Most Popular White Papers
Imagining the world
UNESCO Courier, June, 1991 by Catherine Delano-Smith
Asia was also supposed to be the home of the priest-king Prester John, an early medieval European legendary hero who would, it was said, help the Christian world against the Muslims in the Holy Land. By the mid-fifteenth century, though, Prester John's kingdom was believed to be in Ethiopia, part of an India which extended over much of Africa as well as Asia. After 1488, by which time the Portuguese had opened a new seaway to India round the southern tip of Africa and past Abyssinia, maps of Africa showed an enthroned Prester John, his palace, or the royal mountain, Mount Amaro, in which his sons were supposed to have been incarcerated until the order of succession called each to the throne in turn.
Fictional as well as philosophical literature has spawned a different category of imagined historical places, where the entire country or region depicted on the map is mythical. An early example is the woodcut map produced by Hans Holbein in 1518 for the second edition of Thomas More's Utopia. The tradition continues today.
Imagination and power
Maps have also carried graphic messages about the imagined political supremacy of nations or societies. They may have been drawn to back territorial claims or support chauvinistic notions about status (such as maps drawn by Nazi archaeologists to show the distribution of Neolithic "Germans" in Greece and Bronze Age "Germans" in Scandinavia).
One traditional conception of China placed the heartland of the royal domains in the centre of four concentric zones, the outermost of which represented the zones of "allied barbarians" and, most distant of all, of "cultureless savagery". The Chinese were thus less than impressed when the Jesuit missionary Matteo Ricci arrived and showed them maps of the world in which Europe and the Atlantic occupied the central positions. Tactfully, Ricci drew another map centered on the Pacific Ocean.
Maps may reflect the economic competition that so often underlies political concerns. Maps from the period of European discovery represented the often fabulous mineral wealth of the "new" lands to justify the discoverers' exploits and to encourage further investment in their voyages.

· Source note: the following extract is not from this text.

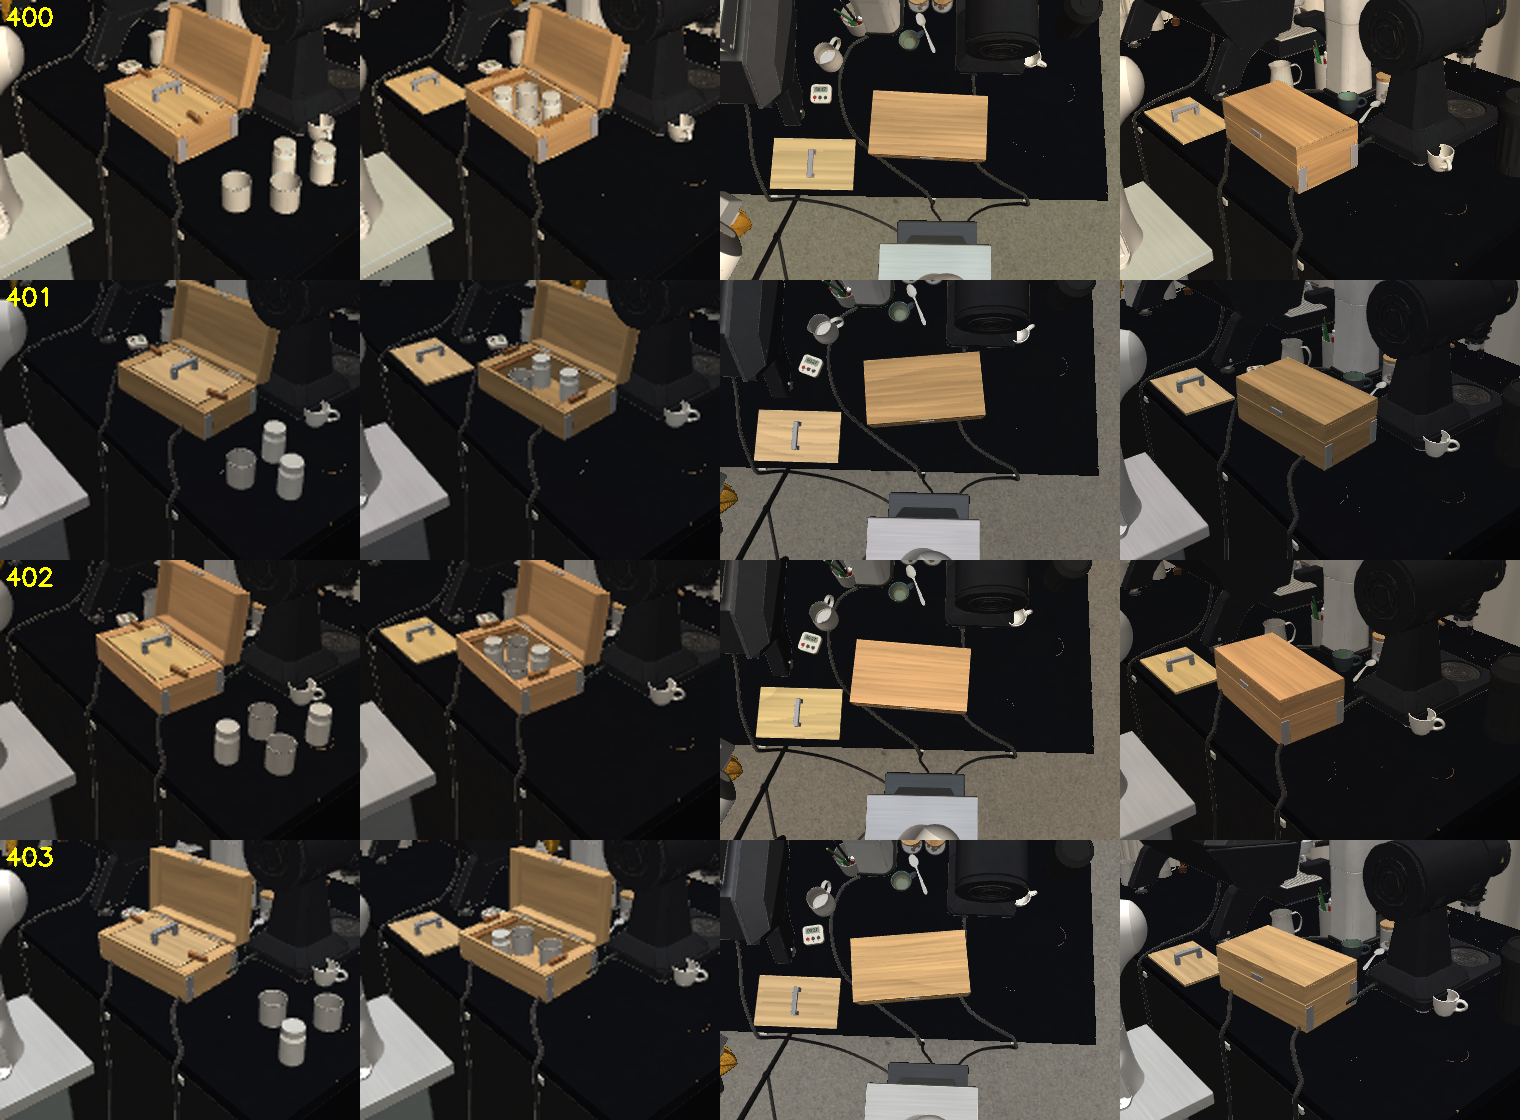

From the Americas came the legend of the alluring Kingdom of Gold and the even more attractive El Dorado. The latter was the legendary city of the king of "Manoa", situated on the shores of an equally mythical "Lake Parima", which the Spaniards heard about in 1530 and which they supposed to lie in the basin of the Orinoco river. The legend gave rise to numerous expeditions to the highlands of Guiana, one of which was dispatched from England by Sir Walter Raleigh. Part of Raleigh's manuscript map (1595) survives, showing "that mighty, rich and beautiful Empire of Guinea, and...that great and golden city which the Spaniards call El Dorado and the naturals [call] Manoa". The Frenchman T. de Bry engraved a copperplate map in 1599 on which the elusive Lake Parima was prominently shown, with equally fabulous creatures nearby, such as headless men and fearsomely armed women--the Amazonians of another ancient myth.